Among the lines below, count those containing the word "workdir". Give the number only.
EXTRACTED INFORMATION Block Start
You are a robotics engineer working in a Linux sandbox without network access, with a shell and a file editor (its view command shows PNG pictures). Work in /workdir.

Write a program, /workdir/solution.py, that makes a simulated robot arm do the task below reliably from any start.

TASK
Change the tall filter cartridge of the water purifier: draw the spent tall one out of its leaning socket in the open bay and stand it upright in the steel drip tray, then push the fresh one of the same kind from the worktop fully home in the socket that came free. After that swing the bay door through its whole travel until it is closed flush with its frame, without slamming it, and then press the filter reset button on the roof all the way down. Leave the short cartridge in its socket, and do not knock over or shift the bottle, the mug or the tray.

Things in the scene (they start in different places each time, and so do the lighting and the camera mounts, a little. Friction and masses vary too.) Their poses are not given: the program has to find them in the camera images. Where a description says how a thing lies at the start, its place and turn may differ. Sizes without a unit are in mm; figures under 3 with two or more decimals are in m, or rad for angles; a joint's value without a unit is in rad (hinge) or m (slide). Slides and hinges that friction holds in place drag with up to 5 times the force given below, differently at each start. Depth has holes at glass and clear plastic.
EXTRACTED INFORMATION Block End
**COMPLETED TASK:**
2